After days of enduring the screams of the dying while their bark melted away, after weeks of the brethren's fear permeating the wind, Daronwy relished the full moon. The white-blue light sprouted through the grove with silver-trimmed shadows. A cold wind nuzzled against the tree's bare twigs, coaxing Daronwy into a blissful, unaware sleep. And so when the intruders' rubber-shod feet cracked the fallen branches, Daronwy turned his full anger against them. He wove the coldness of the wind and the haunting power of the full moon with his hatred and the plaintive song of the dying. Daronwy hurled that dark magic toward the humans who stood on the broken plain of uprooted life that mere weeks ago had been part of his forest.

“Did you hear that?” Roland said.

Loren shivered. “No.”

“I never liked coming out here at night, man.”

“Dude, don't wuss out on me now.”

Another frigid wind rattled amidst the dead brethren in a chuckle of branch scratching on bark. Both of the human saplings stared at one another. Their fear transpired into the ether, ascending from their auras like a heavy, ice-burdened cloud. Daronwy wove that fear into his next spell as they shook their primitive bodies and marched toward the beasts of blade and steel. Daronwy's energy awakened the brethren.

Destroy them,
they said.

Hold for a moment. What do they have in mind?
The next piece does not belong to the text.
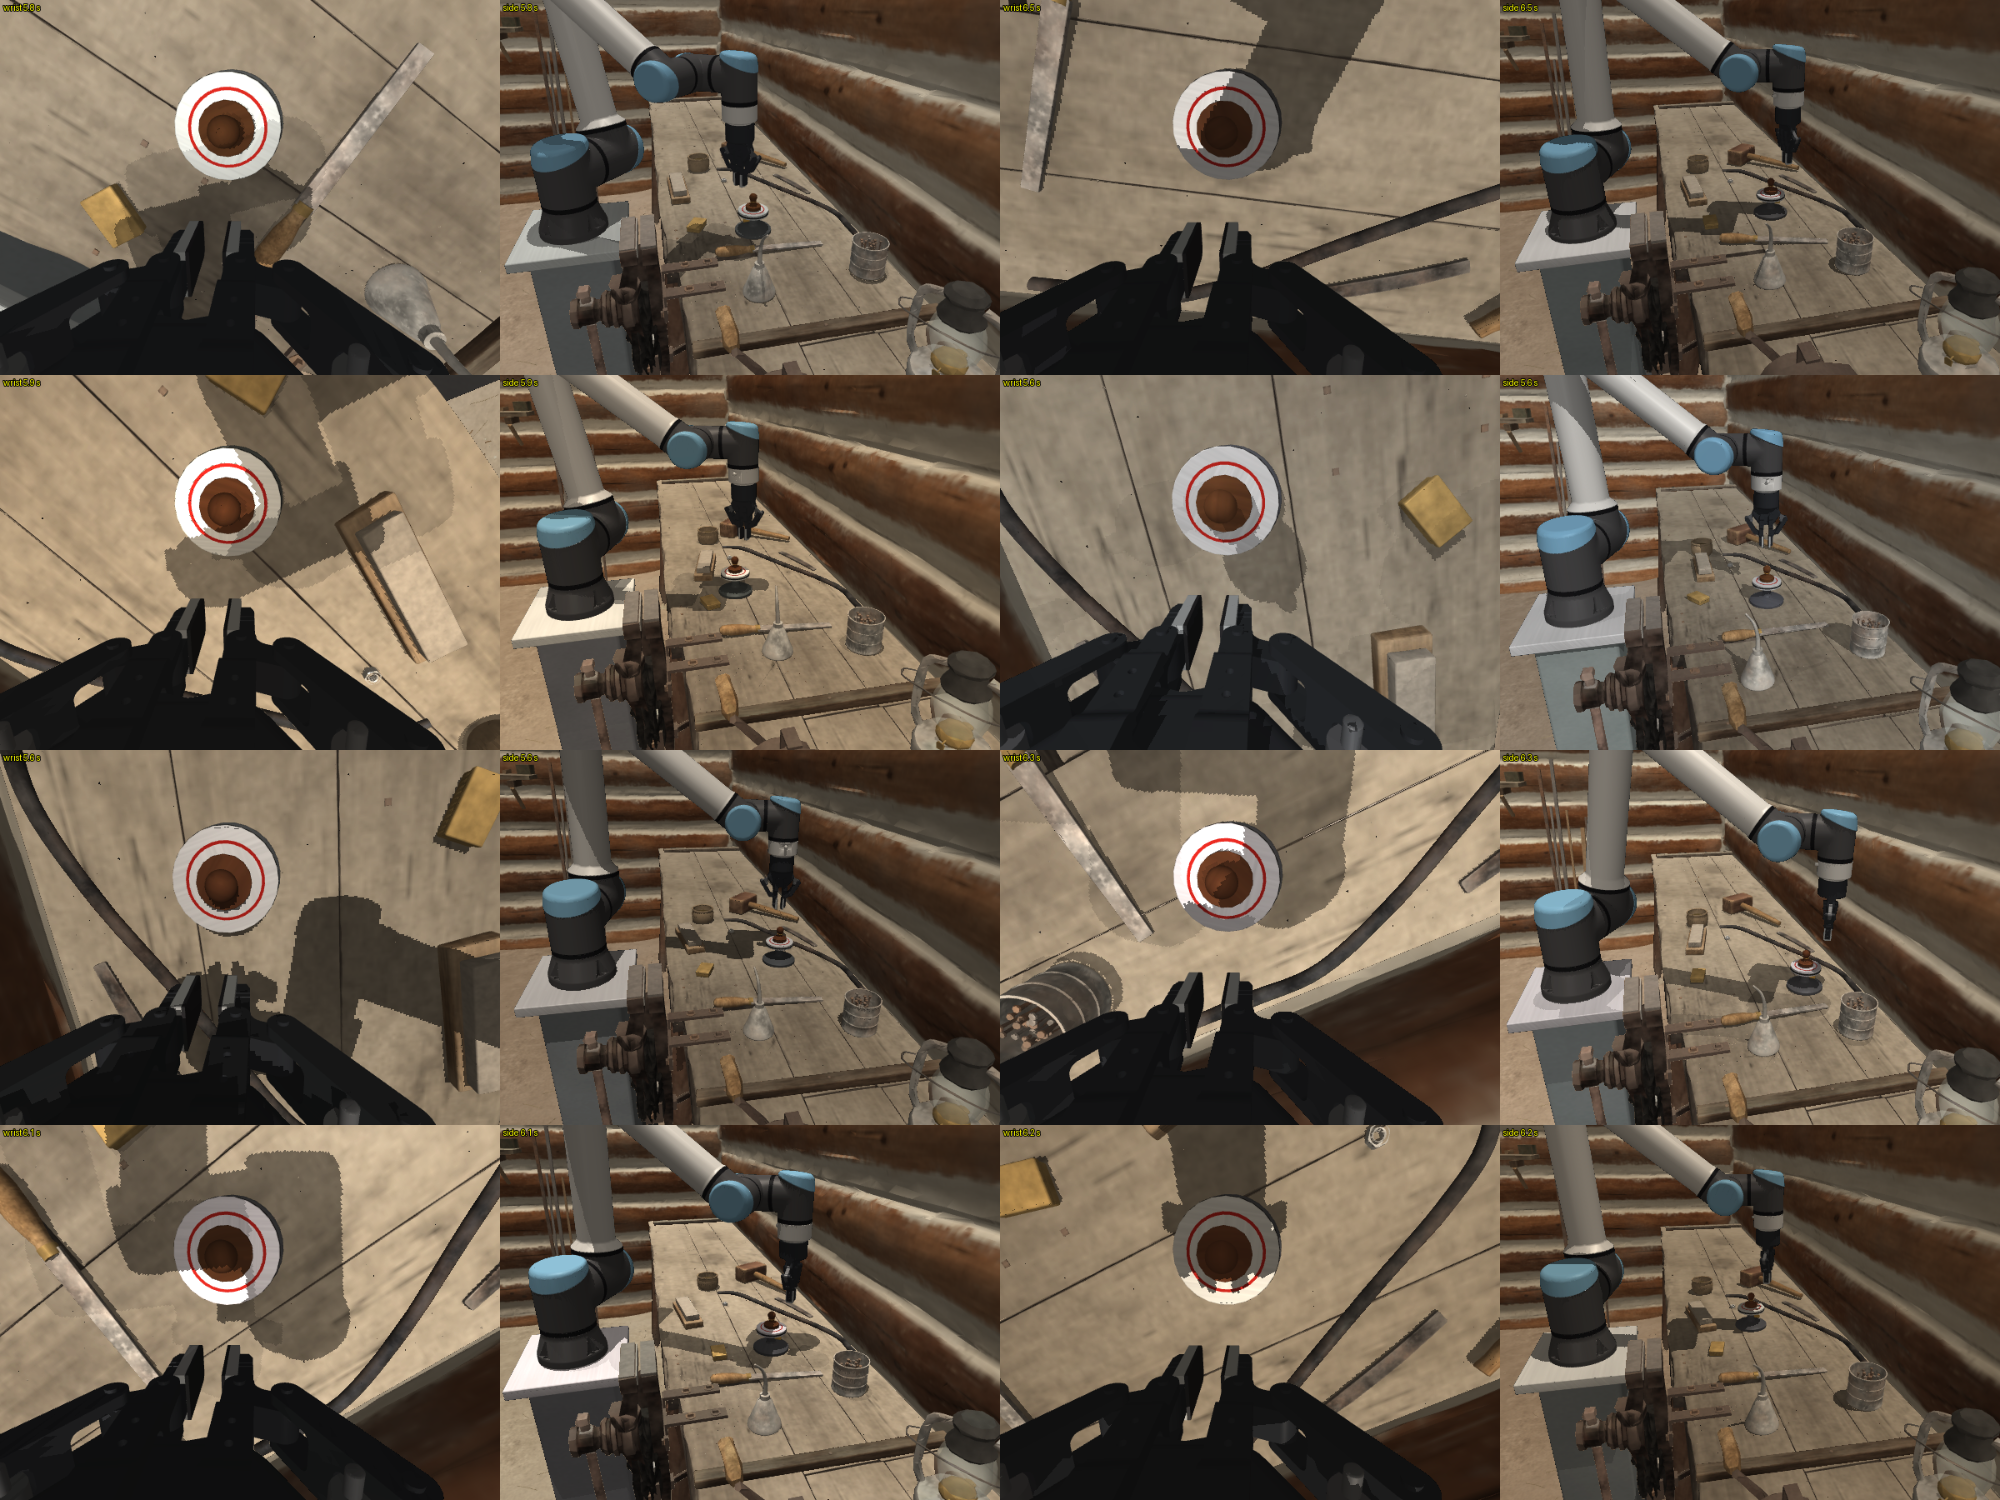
The trees watched, silent in the darkness, bringing a stillness to the night that only occurs before a storm. That storm was what Daronwy held back in his branches, awaiting one more short-sighted, short-lived decision before unleashing his full fury. The saplings clambered around the steel beasts, putting tubers into the pipes, gashing the beasts' rubber feet with their own steel. The brethren's fear abated. They laughed, relishing the destruction. At least this time, the saplings were inflicting their sadism on beasts of their own making, leaving Daronwy's charges safe. Another mind crackled through the emptiness. The saplings were not as alone as they thought. Daronwy recognized the mind of a predator in a lean season: cool, calculating, craving. The predator drove its own steel beast. It crept along the road, made ready to turn its bright eyes toward the saplings. They would be captured in that spotlight. Unaware, they laughed, pulling wires from within the guts of the destructive demons. The predator neared; Daronwy decided to help the saplings.

Awake! Awake! Attack that bright-eyed beast!
As the predator turned toward the saplings in their joyous debauchery, birds bombed from the trees, rushing the glass at the front of the thing, making it screech to a halt, disturbing the prowling human mind controlling it.

“Cops!” said Loren. He tackled Roland and they threw themselves on the ground, hidden by the dead beast's shredded rubber foot.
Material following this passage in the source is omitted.